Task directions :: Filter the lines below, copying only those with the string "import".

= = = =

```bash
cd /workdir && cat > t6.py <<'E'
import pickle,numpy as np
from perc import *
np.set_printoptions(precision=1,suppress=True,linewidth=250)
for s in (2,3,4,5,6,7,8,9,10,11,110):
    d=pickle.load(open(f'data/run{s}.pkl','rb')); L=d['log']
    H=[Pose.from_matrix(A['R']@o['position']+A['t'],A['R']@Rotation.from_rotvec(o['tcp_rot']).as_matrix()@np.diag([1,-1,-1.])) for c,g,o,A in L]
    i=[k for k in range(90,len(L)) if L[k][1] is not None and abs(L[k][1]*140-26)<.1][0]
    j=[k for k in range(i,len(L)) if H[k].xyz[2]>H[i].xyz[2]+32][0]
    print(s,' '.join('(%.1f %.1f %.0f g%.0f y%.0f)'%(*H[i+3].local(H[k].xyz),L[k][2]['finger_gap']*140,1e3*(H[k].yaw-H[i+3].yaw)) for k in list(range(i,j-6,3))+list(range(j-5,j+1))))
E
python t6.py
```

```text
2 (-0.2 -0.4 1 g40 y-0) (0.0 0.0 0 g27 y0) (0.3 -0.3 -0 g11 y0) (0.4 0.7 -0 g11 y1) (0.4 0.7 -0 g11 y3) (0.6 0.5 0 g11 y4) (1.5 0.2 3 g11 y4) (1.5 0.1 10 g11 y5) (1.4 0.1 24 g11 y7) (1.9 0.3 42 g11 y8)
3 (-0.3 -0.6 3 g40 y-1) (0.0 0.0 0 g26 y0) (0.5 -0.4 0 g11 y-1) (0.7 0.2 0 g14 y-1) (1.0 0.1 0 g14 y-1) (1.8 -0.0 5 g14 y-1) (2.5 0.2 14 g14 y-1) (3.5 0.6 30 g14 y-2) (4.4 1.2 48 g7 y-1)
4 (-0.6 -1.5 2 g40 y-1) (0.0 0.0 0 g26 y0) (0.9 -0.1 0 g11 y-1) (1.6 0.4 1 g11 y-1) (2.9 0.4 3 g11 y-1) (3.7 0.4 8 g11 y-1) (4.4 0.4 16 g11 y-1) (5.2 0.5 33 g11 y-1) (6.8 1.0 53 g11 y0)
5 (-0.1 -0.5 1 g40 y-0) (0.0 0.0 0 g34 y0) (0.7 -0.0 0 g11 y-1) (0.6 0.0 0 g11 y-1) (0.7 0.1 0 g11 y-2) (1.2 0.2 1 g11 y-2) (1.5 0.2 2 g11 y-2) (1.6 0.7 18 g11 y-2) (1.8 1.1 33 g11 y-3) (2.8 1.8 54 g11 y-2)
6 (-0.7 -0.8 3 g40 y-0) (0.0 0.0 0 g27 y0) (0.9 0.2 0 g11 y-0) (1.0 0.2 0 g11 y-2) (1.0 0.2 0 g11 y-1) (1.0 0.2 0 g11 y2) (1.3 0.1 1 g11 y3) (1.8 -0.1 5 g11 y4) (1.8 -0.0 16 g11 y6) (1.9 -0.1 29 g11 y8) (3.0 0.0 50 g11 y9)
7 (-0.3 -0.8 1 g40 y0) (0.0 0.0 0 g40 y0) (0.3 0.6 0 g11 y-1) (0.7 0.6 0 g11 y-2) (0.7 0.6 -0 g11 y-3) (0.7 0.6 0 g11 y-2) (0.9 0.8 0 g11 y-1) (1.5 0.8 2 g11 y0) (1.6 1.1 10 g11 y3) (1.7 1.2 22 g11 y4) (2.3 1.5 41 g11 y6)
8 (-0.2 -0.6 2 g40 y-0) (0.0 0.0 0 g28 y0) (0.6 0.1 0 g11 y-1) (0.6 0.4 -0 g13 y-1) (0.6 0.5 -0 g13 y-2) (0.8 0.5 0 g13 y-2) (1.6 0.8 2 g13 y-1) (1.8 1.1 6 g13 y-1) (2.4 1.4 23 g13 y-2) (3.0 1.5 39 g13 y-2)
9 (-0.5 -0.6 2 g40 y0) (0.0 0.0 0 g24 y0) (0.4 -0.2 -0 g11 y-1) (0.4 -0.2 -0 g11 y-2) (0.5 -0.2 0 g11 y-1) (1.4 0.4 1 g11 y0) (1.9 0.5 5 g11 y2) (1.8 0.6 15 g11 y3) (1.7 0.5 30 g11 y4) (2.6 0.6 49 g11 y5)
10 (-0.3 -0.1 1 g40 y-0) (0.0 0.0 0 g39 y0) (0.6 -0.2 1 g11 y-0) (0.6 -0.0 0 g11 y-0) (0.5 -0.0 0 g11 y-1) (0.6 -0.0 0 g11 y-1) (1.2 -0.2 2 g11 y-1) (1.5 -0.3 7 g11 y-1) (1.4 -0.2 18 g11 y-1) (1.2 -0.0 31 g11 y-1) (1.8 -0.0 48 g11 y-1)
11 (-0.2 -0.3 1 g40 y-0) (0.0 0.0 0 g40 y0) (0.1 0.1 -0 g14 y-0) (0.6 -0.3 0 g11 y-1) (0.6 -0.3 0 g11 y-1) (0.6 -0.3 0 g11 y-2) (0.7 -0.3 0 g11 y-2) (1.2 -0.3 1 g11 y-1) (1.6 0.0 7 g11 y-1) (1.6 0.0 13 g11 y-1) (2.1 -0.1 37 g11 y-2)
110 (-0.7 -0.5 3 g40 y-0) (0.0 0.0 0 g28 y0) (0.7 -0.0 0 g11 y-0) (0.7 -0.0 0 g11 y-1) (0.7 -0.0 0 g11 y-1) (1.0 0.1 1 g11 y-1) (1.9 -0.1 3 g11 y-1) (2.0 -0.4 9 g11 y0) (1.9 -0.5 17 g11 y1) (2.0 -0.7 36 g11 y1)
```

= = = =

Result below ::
import pickle,numpy as np
from perc import *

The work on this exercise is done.